David B. Benson · 5 February 2008
mplavcan --- The neatest explanation I have seen regarding the location of the Garden of Eden is the current Persian Gulf. During the last ice age the sea lowstand was about 120 meters before the current sea stand: the Persian Gulf was a series of lakes, ponds and rivers, altogether a pleasant place to live. As the waters rose over about 10,000 years leading to the start of the Holocene, the bands and tribes living there were forced upriver, being expelled from the garden.
This is even consistent with the Lord's angel in the east, guarding against a return of the expellees.
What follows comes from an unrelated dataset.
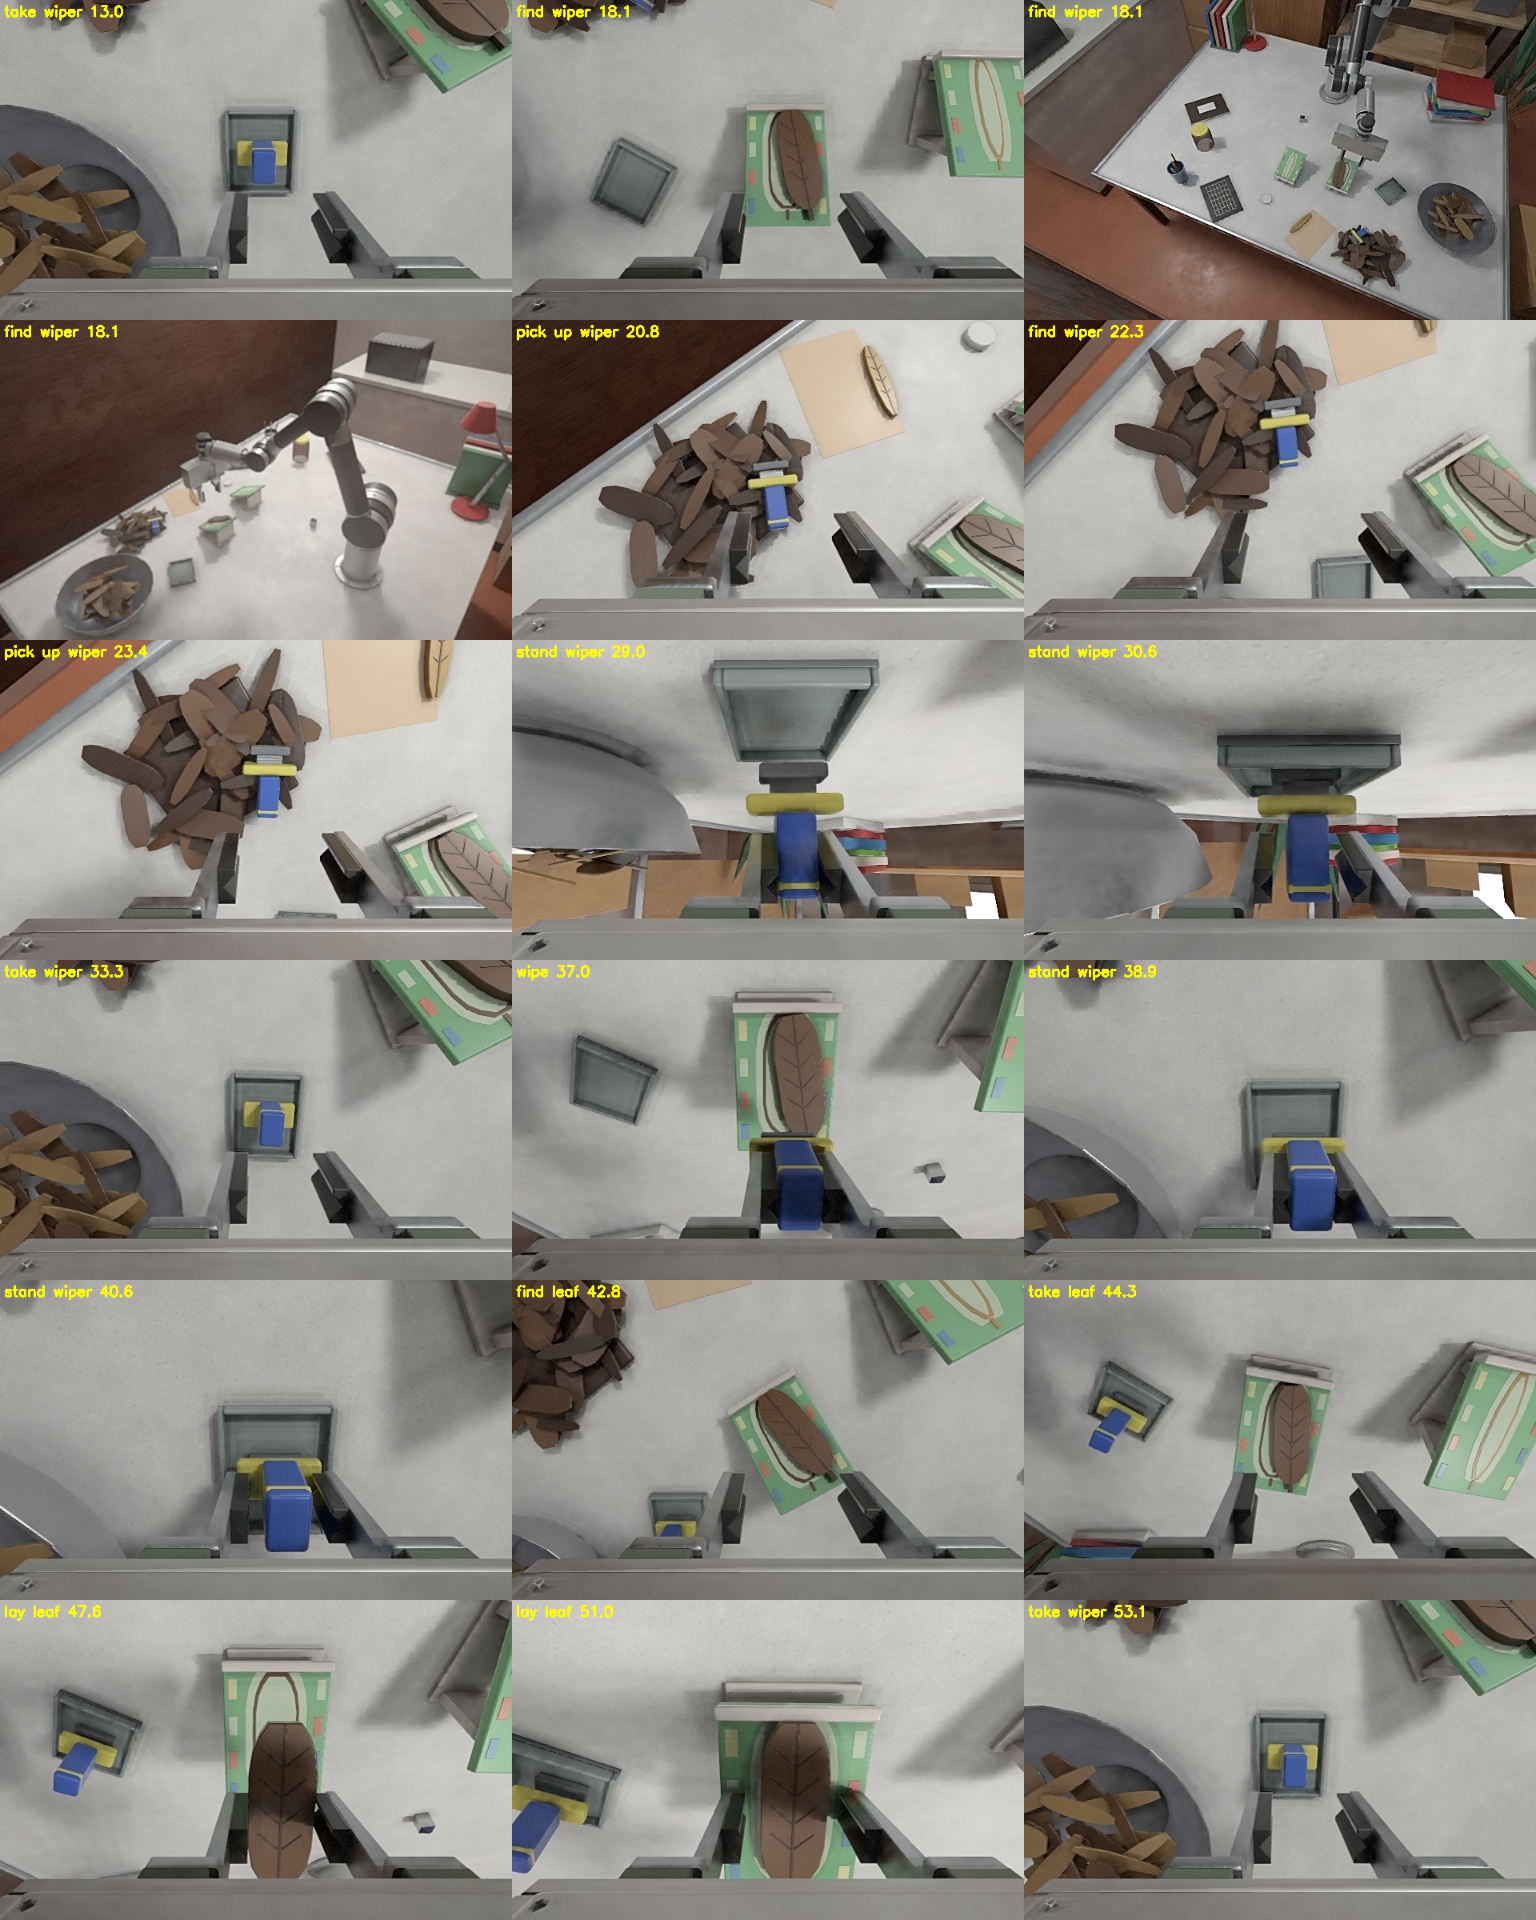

And so the story grew in the telling and re-telling over the centuries of oral tradition...
Tim Fuller · 6 February 2008
Deniers of the Holocaust that happened in our 'age' is nothing folks.
There are still a fairly large group of folks who either think we found WMD in Iraq or that Iraq had something to do with 9-11. How is this?
You get enough people in authority to tell and retell a lie and it becomes historical truth.
For what it's worth, the ID crowd really doesn't give a rat's ass about creation. There bigger goal is an American Taliban, where they can burn homos like witches. Their minion are already at work softening the American psyche to the idea of torture. Wonder if you can torture the 'queer' out of people? They'd like to find out. I appreciate the great scientific smackdown that many exceptional people bring to the forum here, but the design crap is just an offshoot of a more insidious Christian Reconstructionist movement.
Enjoy.
fnxtr · 6 February 2008
Sorry, PvM, that was over the line. Even if it is true.